Em 1991, por acréscimo trazido pela lei 8245, incluiu-se o inciso VII no rol de exceções da impenhorabilidade a que alude o artigo 3º da citada lei 8009/90. Trata-se da polêmica previsão da fiança locatícia imobiliária urbana, a indicar que nessa modalidade de garantia fidejussória, o fiador que tenha um único imóvel que lhe serve de única moradia poderá vir a perdê-lo se o locatário não cumprir com a sua obrigação perante o locador.
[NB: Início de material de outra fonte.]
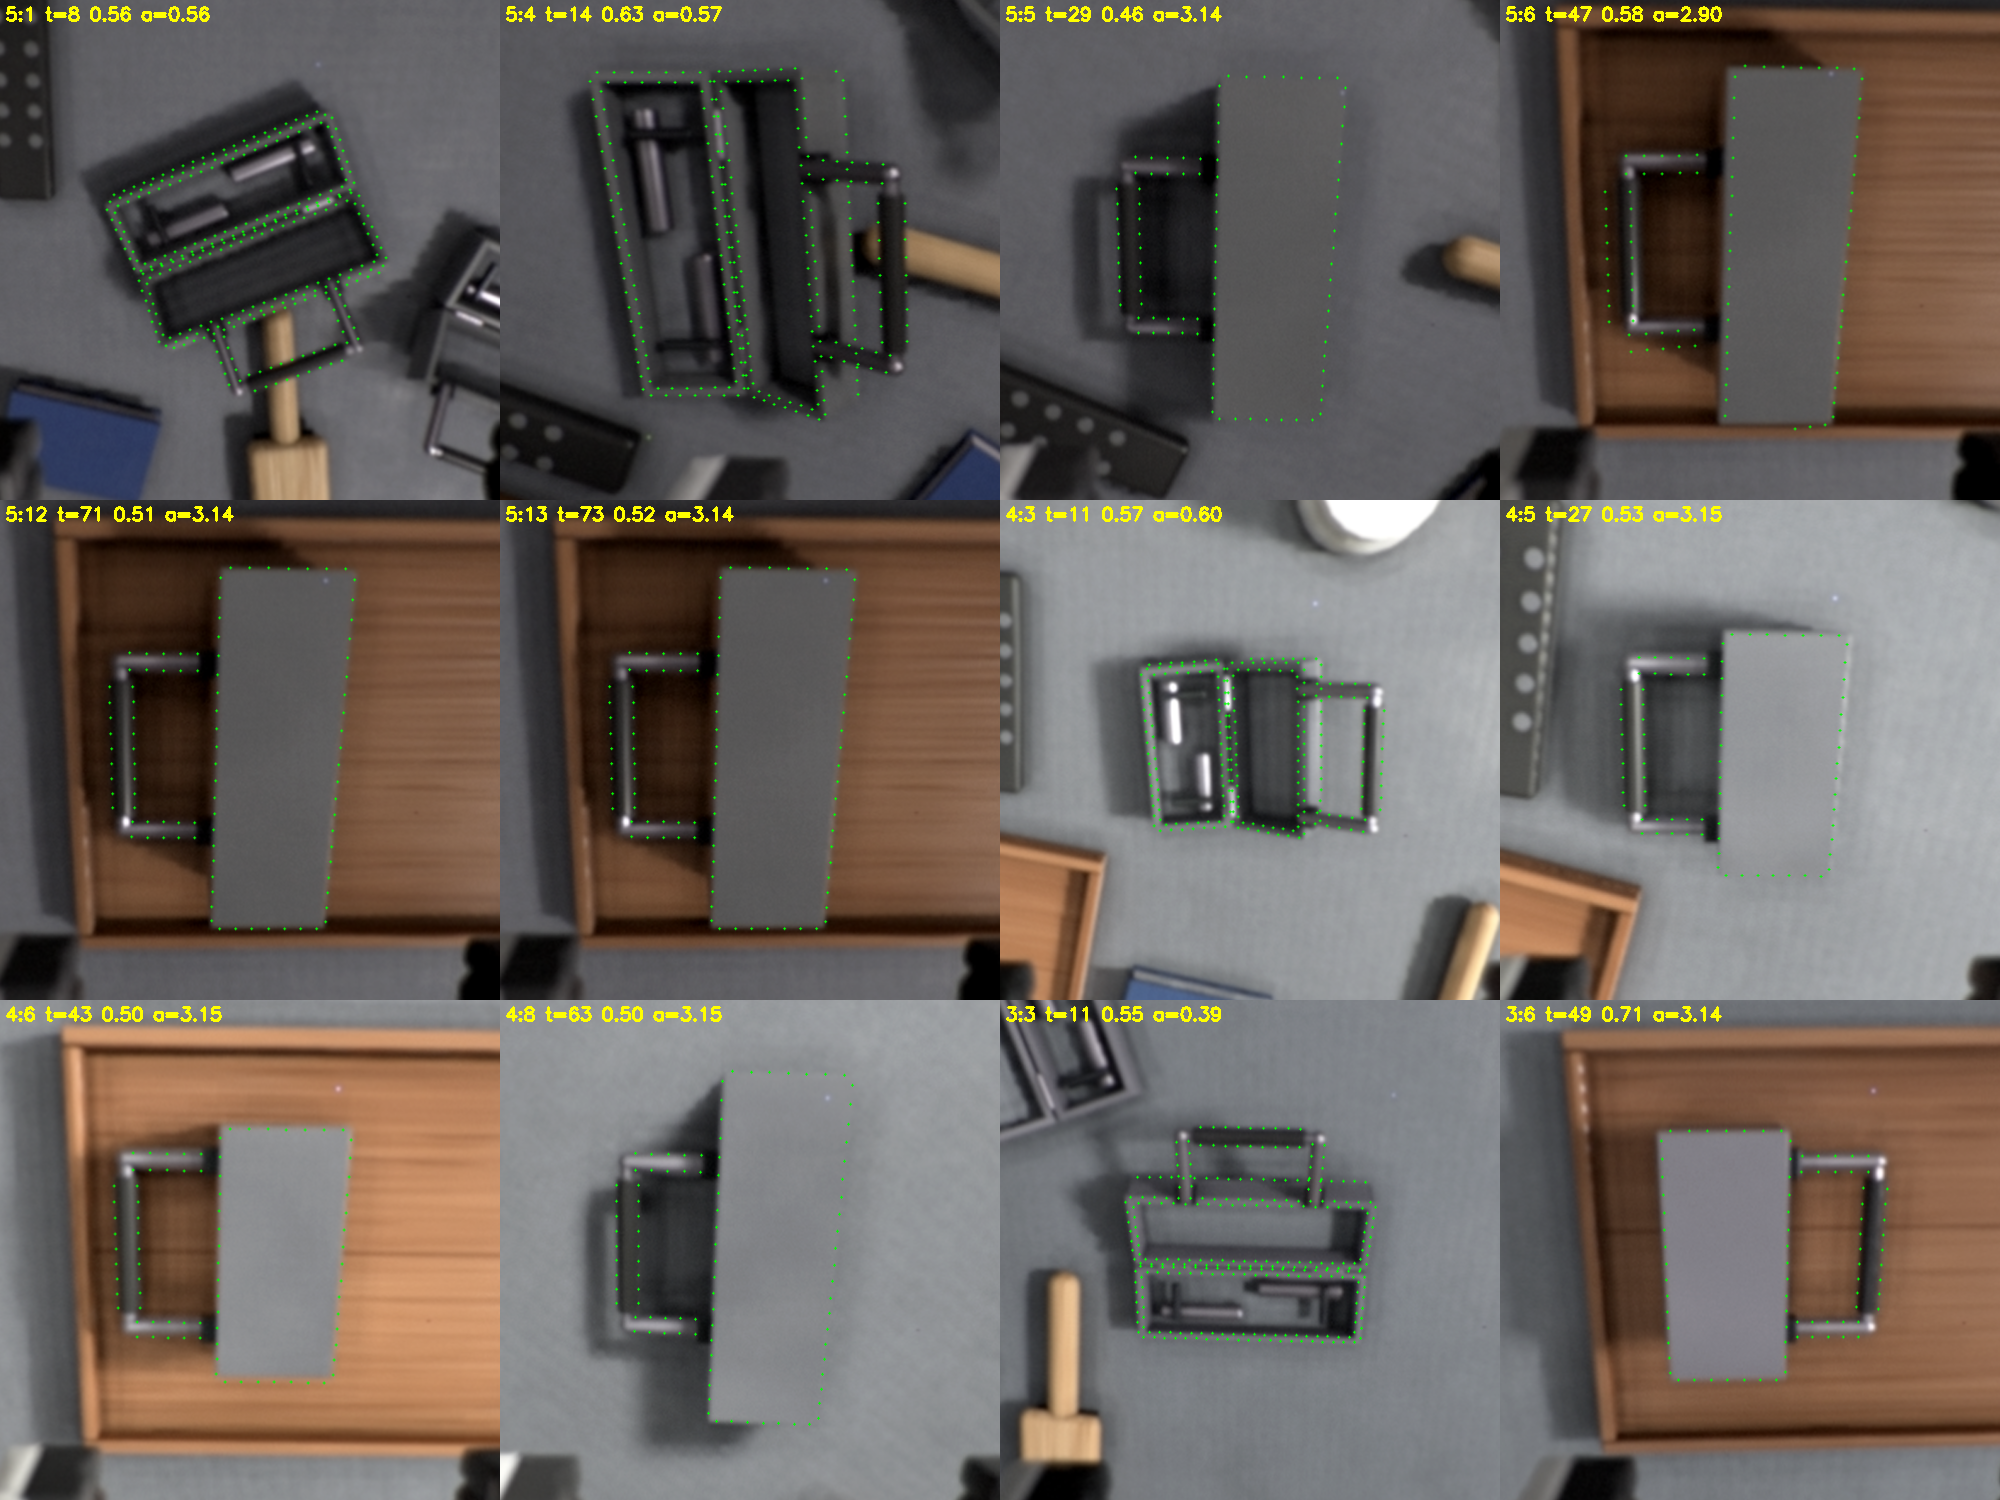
O Supremo Tribunal Federal, na pena do emérito Ministro Carlos Velloso[1], em decisão monocrática proferida no ano de 2005, reconheceu a inconstitucionalidade da lei por duplo fundamento: ofensa ao direito de moradia e à isonomia. Significativo se mostra o seguinte trecho da referida decisão:
“Posto isso, veja-se a contradição: a Lei 8.245, de 1991, excepcionando o bem de família do fiador, sujeitou o seu imóvel residencial, imóvel residencial próprio do casal, ou da entidade familiar, à penhora. Não há dúvida que ressalva trazida pela Lei 8.245, de 1991, inciso VII do art. 3º feriu de morte o princípio isonômico, tratando desigualmente situações iguais, esquecendo-se do velho brocardo latino: ubi eadem ratio, ibi eadem legis dispositio, ou em vernáculo: onde existe a mesma razão fundamental, prevalece a mesma regra de Direito. Isto quer dizer que, tendo em vista o princípio isonômico, o citado dispositivo inciso VII do art. 3º, acrescentado pela Lei 8.245/91, não foi recebido pela EC 26, de 2000. Essa não recepção mais se acentua diante do fato de a EC 26, de 2000, ter estampado, expressamente, no art. 6º, C. F., o direito à moradia como direito fundamental de 2ª geração, direito social. Ora, o bem de família Lei 8.009/90, art. 1º encontra justificativa, foi dito linha atrás, no constituir o direito à moradia um direito fundamental que deve ser protegido e por isso mesmo encontra garantia na Constituição. Em síntese, o inciso VII do art. 3º da Lei 8.009, de 1990, introduzido pela Lei 8.245, de 1991, não foi recebido pela CF, art. 6º, redação da EC 26/2000.”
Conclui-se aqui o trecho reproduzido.